На дне блокады и войны | страница 41



— Ну, покупайте же, вон сколько на мне навешано!

Но народ постепенно расходится. Кто-то предлагает за глицерин деньги, кто-то безнадежно протягивает постельное белье, посуду, потом кто-то просто просит, умоляет… Это не покупатели.

Покупатели другие. Они мордастые, воровато зыркают по сторонам и держат руки за пазухой — там хлеб, или сахар, а может быть кусок мяса.


Январь 1942 года. «Хлеб» на Кузнечном рынке. Рисунок В. Д. Скульского, 1980 г.


Мясо мне нельзя покупать — не человечина ли? Я подхожу к «покупателю».

— Продай! — то ли спрашиваю, то ли умоляю его.

— А у тебя что?

Я торопливо раскрываю перед ним все свое «богатство». Он брезгливо копается в пакетиках.

— Часы есть?

— Нет.

— А золото? — «Хлеб» отворачивается и уходит.

Иногда на рынке трусливо и воровато появляется военный. Этому надо табак и водку. Военные меняют быстро и дешево. У них всегда «богатые» продукты (хлеб, консервы, сухари, сахар…). Говорят, если военного поймают с продуктами, — расстрел. Но табак и водка необходимы сытому тыловику, томящемуся от безделья и отсутствия женщин. (Ведь нельзя же отнести к женщинам немощных, чуть живых блокадниц!).

Мясные консервы, галеты, американская тушенка, кусковой шоколад с военных складов поступали на блокадные рынки, вероятно, через подставных лиц. Да и как не быть такой торговле? Я уже приводил официальные нормы выдачи продуктов: «военный первой линии» получал некоторых видов продуктов несоизмеримо больше, чем блокадный иждивенец. Например, мяса в 17 раз!

Но вернемся на блокадный Кузнечный рынок.

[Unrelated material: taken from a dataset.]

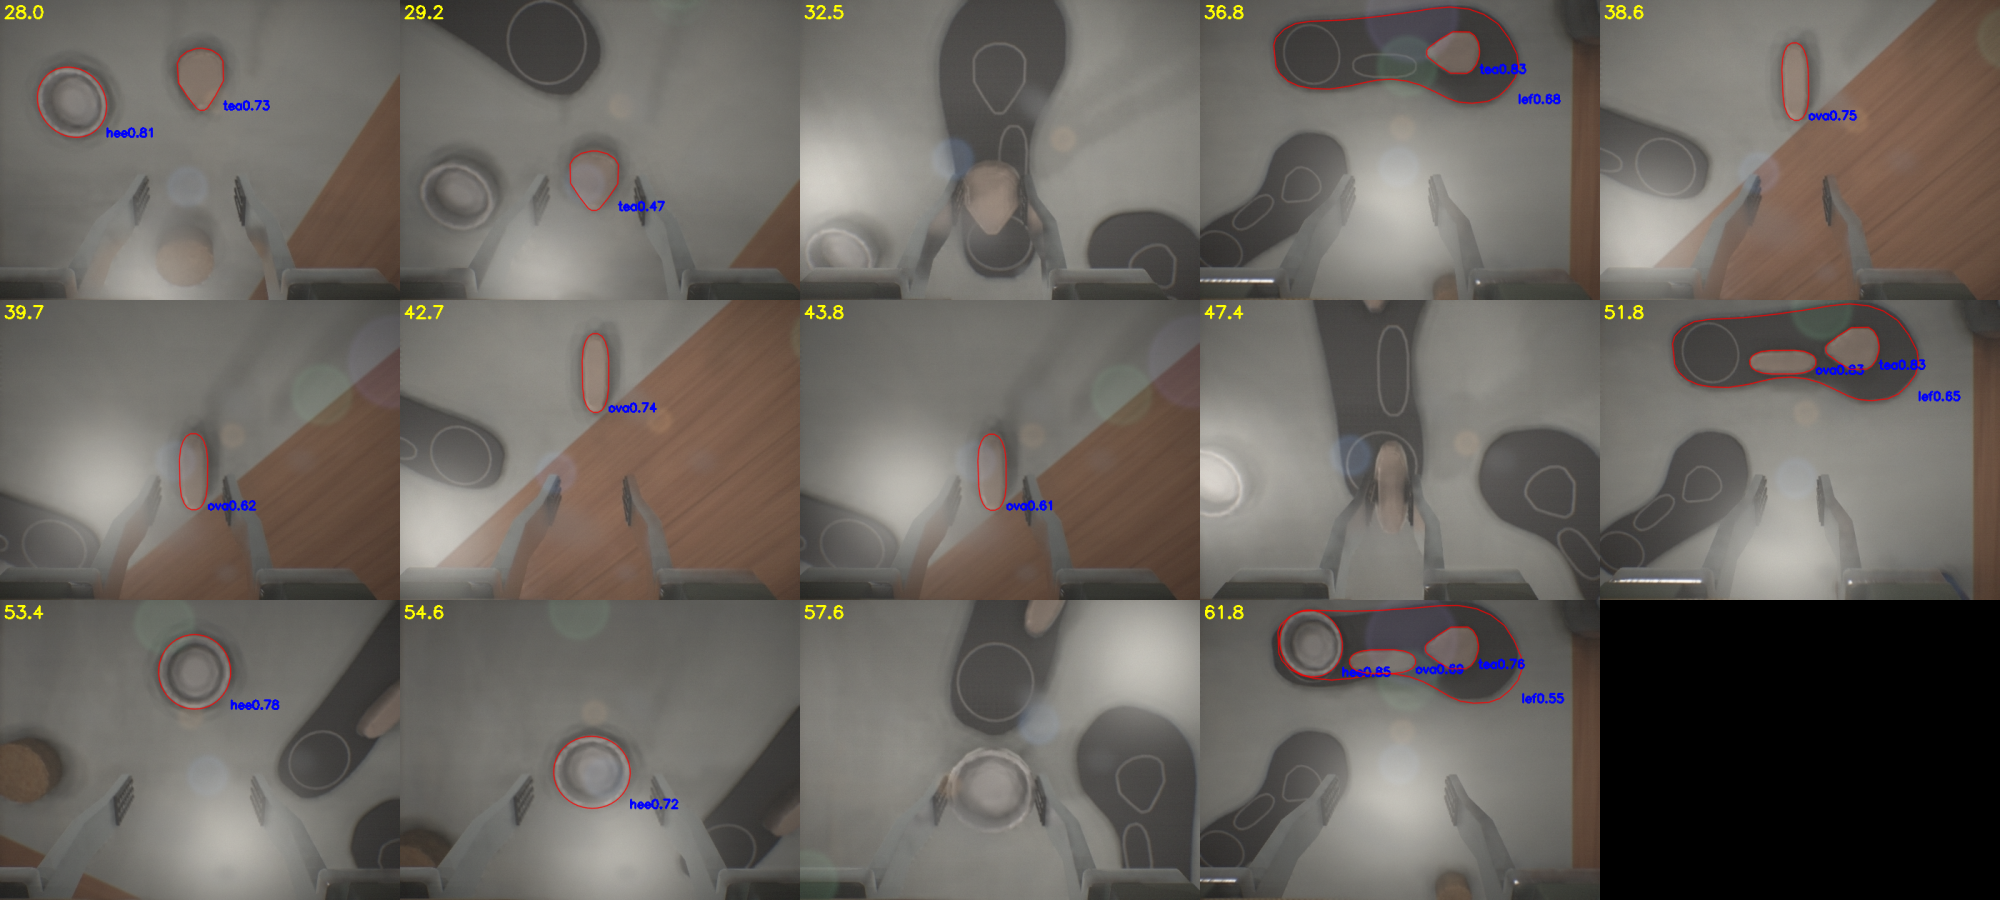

Холодно. Коченеют ноги. Начинают противно покалывать пальцы рук. А я все брожу, с надеждой и заискивающей просьбой заглядывая в глаза «покупателей». Ходить надо до темноты. А попробуй разобраться в декабрьский ленинградский день, когда начинает темнеть? Я уже больше не могу, кажется, промерз до мозга костей, но спрятаться негде, кругом все закрыто, и всюду такие же безнадежные глаза.

Как нарочно, никто ничего не покупает. В такие дни особенно неприятно и стыдно возвращаться к мачехе, где отец будет с надеждой смотреть на мое пальто и считать пакетики. Сам он почти не ходит — пухнут ноги и кружится голова. Но, несмотря на это, отец стоически несет бремя хозяина, ответственного за всех.

Иногда мне фартит, и раньше времени кончается какой-нибудь товар. Тогда я бегу (если это можно назвать бегом) в тепло мачехиной комнаты, пытаясь что-нибудь засунуть в рот. Но все сосчитано, и у меня имеются строгие указания отца до какой цены можно «спускать»: соду и кислоту можно продавать за деньги, желатин, глицерин — только менять на хлеб, дуранду, мороженую картошку, хряпу, или другую еду.